Friday, January 25, 2013

Review of Stella Gibbons' "Cold Comfort Farm"



[The above video is mostly a reading of the text below, with an occasional aside thrown in for good measure as they strike me as relevant.  I welcome questions, comments, or concerns about the material contained in this video.]


This book is hilarious. More than once I made a fool of myself while reading it in front of other people, bursting out in spontaneous laughter when I got to a particular passage. It is pure parody. But of course, it helps to know what is being parodied: the object of derision here is the rustic, rural life portrayed in countless novels by D. H. Lawrence, Thomas Hardy, and Mary Webb. But even if you’re not familiar with the dark, brooding nature of some of these characters, I think the book remains funny because it has aged very well. 

The book begins with the death of the Flora Poste’s parents, and her relatively blasé reaction. Unaffected though she is, she finds that her parents have left no money to support her, and she simply cannot bring herself to work for a living. Instead, she decides to impose upon her cousins, the Starkadders at Cold Comfort Farm with only the aid of a favorite book, “The Higher Common Sense.” This is when the fun begins. 

On arriving at Cold Comfort Farm, she finds a host of backward, absurd rubes with names like Urk, Elfine, and Amos. (On the farm, there are four cows named Graceless, Aimless, Feckless, and Pointless.) Presiding over the whole clan is the loony, elderly matriarch Aunt Adam Doom, who at one point repeatedly declares that she “saw something nasty in the woodshed.” But none of this manages to perturb Flora, whose Englishness seems to foreordain a neat, tidy plan for everyone involved. She rescues Elfine from a freewheeling “loam and lovechild” life of writing poetry, and marries her off to a local man by the name of Richard Hawk-Monitor. She sets up Mr. Mybug, an officious hack-scholar who is working on a book supposedly demonstrating that the works of the Bronte sisters are really the product of their brother Branwell, with a girl named Rennett. Perhaps her biggest accomplishment is convincing Aunt Adam Doom to leave Cold Comfort Farm to finally leave the room she has confined herself to for twenty years to spend some time in Paris.

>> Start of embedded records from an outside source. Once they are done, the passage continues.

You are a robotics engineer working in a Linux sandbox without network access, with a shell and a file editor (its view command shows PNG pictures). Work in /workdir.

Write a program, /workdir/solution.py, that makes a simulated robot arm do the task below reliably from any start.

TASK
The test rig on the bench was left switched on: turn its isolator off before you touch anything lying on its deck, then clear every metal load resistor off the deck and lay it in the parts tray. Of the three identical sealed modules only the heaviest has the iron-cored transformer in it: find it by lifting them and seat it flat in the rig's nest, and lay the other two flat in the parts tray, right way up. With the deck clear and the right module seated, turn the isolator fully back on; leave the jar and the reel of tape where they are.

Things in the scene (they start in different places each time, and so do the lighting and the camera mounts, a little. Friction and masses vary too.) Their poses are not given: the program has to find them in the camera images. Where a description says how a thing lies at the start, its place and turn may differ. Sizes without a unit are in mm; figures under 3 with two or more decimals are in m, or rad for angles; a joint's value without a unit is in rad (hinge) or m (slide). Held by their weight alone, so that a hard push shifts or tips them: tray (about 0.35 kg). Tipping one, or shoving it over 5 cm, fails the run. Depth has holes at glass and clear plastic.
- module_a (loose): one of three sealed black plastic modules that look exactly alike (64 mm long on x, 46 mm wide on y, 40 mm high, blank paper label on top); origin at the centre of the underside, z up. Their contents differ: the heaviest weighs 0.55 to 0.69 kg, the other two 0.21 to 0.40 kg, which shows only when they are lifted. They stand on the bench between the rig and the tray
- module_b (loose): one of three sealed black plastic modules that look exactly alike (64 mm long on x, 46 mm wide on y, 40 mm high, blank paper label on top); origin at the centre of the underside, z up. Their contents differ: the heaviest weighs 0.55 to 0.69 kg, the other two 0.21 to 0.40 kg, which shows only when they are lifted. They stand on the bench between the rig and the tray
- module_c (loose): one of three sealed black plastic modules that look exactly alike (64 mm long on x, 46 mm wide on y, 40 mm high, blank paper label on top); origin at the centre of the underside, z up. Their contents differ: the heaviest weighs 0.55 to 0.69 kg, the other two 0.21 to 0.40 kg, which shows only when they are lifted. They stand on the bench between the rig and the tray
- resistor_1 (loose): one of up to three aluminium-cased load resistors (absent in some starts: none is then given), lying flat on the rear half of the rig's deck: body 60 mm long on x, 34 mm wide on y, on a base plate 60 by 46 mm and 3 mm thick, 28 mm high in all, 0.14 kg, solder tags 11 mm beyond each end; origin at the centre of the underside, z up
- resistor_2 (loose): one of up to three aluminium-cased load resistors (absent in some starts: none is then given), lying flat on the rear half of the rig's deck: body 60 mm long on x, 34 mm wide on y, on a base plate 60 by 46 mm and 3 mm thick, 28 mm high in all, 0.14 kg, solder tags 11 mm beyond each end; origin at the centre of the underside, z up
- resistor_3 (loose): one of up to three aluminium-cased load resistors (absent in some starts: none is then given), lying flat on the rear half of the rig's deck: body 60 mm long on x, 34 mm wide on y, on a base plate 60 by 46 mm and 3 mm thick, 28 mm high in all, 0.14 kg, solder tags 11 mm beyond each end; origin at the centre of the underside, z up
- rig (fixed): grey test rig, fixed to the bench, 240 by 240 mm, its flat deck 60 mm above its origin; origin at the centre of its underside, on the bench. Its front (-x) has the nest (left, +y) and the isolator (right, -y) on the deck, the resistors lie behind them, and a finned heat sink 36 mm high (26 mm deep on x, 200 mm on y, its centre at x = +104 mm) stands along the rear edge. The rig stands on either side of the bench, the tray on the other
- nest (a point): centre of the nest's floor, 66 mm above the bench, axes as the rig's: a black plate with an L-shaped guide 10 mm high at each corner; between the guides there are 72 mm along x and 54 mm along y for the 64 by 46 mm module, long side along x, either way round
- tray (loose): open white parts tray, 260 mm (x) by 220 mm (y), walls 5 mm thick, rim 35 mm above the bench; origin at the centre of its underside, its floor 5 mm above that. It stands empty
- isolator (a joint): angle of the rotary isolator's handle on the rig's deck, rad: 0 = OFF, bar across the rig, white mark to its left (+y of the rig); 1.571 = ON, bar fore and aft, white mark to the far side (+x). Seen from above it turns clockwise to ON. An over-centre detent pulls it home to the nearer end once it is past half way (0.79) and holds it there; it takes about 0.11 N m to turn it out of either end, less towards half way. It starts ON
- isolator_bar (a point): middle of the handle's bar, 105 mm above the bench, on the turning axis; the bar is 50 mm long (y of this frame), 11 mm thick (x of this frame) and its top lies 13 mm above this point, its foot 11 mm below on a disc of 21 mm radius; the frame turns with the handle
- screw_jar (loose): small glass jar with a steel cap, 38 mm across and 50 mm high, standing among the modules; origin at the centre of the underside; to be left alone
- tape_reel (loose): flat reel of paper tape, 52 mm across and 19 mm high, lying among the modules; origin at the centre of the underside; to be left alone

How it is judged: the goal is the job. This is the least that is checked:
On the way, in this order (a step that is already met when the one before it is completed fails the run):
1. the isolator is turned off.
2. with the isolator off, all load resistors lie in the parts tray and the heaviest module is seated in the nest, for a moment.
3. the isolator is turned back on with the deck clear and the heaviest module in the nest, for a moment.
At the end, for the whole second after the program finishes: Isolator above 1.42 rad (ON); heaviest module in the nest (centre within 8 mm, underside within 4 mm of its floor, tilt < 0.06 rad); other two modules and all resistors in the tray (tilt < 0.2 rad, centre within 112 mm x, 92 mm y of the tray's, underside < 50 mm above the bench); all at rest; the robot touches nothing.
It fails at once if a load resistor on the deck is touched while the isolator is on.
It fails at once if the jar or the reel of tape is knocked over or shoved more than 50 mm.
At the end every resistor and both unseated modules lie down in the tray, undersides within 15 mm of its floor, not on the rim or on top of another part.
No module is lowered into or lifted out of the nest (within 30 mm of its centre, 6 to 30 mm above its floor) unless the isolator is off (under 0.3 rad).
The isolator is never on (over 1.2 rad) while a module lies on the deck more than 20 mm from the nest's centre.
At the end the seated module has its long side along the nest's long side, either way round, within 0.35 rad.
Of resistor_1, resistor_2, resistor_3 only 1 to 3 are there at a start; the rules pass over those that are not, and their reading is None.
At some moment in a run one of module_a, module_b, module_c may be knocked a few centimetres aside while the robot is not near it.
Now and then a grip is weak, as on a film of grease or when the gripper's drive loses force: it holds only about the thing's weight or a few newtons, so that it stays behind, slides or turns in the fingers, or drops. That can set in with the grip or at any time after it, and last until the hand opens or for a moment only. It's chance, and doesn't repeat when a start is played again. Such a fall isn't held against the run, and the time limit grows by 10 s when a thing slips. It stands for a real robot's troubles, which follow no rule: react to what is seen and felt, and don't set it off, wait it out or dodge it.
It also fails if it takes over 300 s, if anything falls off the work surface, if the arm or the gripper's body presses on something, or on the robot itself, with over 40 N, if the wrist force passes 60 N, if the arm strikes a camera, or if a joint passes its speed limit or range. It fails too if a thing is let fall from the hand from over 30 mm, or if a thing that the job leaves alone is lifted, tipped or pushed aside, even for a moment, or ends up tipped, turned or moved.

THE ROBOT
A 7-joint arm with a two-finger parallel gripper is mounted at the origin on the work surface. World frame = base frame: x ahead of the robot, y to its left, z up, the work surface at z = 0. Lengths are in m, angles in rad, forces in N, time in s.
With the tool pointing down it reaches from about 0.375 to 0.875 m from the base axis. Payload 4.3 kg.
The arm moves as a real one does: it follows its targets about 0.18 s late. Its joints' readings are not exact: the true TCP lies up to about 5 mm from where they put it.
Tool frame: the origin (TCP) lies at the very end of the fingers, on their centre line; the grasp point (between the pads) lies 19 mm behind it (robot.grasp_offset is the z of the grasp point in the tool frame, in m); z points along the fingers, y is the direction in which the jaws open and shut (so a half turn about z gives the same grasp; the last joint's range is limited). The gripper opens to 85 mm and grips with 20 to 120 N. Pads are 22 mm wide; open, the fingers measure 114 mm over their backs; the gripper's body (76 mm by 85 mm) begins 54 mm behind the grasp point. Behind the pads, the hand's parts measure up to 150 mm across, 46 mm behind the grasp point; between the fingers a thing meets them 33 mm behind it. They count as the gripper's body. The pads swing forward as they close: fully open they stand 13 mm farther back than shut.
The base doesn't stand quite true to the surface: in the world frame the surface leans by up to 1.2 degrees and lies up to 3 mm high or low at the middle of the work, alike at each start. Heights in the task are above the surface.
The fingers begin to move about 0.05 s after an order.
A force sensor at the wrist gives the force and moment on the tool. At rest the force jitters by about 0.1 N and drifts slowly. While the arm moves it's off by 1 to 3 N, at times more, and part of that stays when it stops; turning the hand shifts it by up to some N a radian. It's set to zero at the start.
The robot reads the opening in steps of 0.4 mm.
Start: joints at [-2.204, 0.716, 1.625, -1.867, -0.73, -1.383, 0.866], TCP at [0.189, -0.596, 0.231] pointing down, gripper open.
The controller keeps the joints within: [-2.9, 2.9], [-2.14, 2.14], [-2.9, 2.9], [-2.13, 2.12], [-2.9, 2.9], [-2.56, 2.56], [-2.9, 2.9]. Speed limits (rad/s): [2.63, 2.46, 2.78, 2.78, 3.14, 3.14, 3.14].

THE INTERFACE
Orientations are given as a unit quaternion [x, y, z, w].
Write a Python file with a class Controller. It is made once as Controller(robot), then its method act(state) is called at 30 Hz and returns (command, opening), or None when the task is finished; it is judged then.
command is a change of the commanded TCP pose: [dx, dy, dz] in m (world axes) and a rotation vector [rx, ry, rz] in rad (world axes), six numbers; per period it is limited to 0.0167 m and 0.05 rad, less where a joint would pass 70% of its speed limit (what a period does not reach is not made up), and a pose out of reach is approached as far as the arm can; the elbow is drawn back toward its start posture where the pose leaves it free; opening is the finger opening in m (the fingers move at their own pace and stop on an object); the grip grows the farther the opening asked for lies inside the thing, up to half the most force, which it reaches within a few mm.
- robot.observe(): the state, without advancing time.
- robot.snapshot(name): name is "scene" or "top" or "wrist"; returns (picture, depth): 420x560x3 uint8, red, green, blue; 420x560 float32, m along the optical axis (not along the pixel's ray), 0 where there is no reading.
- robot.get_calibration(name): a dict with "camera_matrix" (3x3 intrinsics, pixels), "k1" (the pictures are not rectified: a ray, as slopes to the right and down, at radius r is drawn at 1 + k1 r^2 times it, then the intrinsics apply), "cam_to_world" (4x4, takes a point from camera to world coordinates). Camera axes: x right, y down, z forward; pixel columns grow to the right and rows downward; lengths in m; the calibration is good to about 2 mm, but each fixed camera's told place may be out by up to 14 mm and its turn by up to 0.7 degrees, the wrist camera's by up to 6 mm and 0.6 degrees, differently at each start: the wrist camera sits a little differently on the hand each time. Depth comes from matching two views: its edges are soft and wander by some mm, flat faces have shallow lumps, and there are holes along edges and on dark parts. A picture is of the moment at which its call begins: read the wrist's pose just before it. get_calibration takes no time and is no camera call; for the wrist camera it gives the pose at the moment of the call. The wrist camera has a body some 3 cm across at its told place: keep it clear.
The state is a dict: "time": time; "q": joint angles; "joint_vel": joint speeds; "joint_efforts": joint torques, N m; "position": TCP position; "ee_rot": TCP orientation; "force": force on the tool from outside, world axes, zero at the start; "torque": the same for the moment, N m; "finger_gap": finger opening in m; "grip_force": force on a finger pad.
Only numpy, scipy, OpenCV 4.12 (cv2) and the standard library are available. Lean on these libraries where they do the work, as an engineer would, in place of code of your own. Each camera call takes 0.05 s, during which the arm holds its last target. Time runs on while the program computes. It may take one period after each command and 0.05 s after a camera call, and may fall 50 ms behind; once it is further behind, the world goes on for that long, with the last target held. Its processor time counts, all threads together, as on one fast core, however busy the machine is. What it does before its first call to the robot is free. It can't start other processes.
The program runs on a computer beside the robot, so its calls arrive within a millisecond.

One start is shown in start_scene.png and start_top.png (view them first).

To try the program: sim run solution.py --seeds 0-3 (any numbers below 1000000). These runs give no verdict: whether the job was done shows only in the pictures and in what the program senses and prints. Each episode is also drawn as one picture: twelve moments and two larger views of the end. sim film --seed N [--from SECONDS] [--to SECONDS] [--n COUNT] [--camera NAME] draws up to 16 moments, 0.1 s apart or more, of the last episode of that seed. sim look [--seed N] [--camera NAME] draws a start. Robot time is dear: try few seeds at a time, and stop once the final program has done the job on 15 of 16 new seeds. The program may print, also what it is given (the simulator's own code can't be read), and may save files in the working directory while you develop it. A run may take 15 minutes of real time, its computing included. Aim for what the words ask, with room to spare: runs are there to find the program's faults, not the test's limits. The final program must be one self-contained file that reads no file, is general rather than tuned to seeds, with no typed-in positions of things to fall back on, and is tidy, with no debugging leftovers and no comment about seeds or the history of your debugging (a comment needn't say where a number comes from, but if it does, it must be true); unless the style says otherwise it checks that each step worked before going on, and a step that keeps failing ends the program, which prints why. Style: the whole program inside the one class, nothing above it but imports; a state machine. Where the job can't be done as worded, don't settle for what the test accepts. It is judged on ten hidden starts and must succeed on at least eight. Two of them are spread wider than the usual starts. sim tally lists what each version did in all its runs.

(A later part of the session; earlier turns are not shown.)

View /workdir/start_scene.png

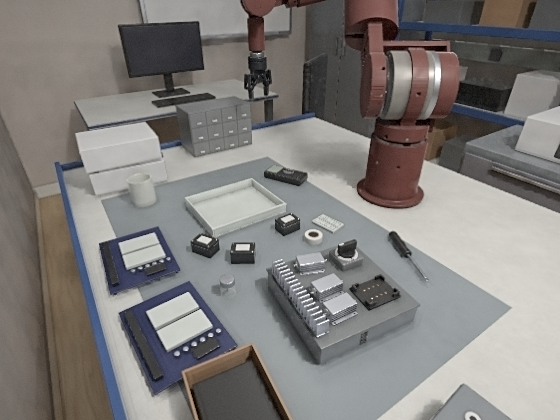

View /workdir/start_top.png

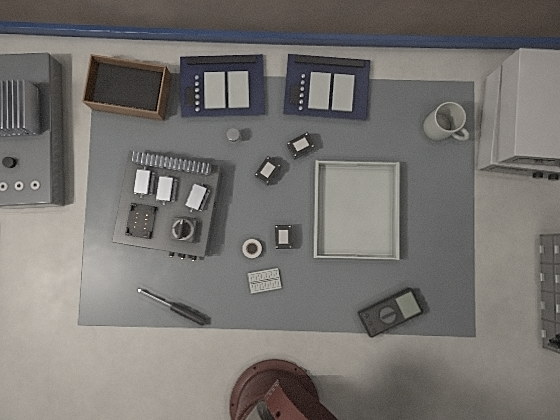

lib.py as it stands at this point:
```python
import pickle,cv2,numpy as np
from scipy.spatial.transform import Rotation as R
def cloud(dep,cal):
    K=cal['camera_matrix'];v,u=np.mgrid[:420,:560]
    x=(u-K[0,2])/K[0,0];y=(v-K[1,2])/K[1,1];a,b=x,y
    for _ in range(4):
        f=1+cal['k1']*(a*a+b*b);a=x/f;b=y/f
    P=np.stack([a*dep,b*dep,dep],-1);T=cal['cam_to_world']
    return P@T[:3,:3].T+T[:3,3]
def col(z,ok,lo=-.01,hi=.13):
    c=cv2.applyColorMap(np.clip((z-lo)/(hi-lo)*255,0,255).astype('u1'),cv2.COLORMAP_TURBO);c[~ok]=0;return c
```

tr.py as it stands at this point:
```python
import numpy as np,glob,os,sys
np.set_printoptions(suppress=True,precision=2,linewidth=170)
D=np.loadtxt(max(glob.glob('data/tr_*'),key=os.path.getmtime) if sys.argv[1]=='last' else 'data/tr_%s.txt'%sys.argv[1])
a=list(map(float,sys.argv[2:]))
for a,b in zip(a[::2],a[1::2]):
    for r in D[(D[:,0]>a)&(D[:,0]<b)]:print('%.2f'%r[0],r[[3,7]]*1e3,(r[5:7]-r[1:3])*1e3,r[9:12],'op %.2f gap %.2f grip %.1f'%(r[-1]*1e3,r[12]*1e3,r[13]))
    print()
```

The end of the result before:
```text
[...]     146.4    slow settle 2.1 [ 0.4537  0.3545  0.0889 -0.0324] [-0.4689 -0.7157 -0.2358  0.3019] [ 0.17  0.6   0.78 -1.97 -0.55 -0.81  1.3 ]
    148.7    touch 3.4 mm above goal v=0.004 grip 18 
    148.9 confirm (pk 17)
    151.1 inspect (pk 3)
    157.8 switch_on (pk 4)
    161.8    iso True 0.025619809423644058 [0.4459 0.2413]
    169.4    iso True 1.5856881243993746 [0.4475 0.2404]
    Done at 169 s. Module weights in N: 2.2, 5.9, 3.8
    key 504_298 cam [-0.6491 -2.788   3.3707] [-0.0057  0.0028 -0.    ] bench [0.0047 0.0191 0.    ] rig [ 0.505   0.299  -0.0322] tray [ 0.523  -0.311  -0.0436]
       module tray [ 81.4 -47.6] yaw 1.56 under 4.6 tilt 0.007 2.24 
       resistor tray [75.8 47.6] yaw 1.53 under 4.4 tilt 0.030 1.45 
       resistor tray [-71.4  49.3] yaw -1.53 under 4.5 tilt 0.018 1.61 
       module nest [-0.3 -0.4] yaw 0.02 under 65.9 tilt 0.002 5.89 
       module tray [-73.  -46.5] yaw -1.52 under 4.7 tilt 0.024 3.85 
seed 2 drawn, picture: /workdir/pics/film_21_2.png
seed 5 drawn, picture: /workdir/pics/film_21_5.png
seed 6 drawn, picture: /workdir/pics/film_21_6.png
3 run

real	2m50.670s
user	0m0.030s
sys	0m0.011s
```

This novel is wonderful lightness, but that should not be confused with being light: it is so wonderfully crafted, full of such deft sharpness and acerbic wit that it is difficult to write off as simply a parlor game satire. The narrative voice is memorably tart and sardonic, but not overweening. Whenever you think that Flora will trip up in one of her plans, you find that she is already three steps ahead of you: in fact, she already has you, the reader, figured out. The silly, unbelievable characters do prevent Flora from having a Big Problem to solve, but I always appreciated her ability to compartmentalize, rationalize, and order what she conceived to be a very disorderly universe. It struck me as a very English theme. And you’ll probably walk away from the novel smirking at yourself if you’ve ever admitted that you admired a novel by Thomas Hardy or D. H. Lawrence.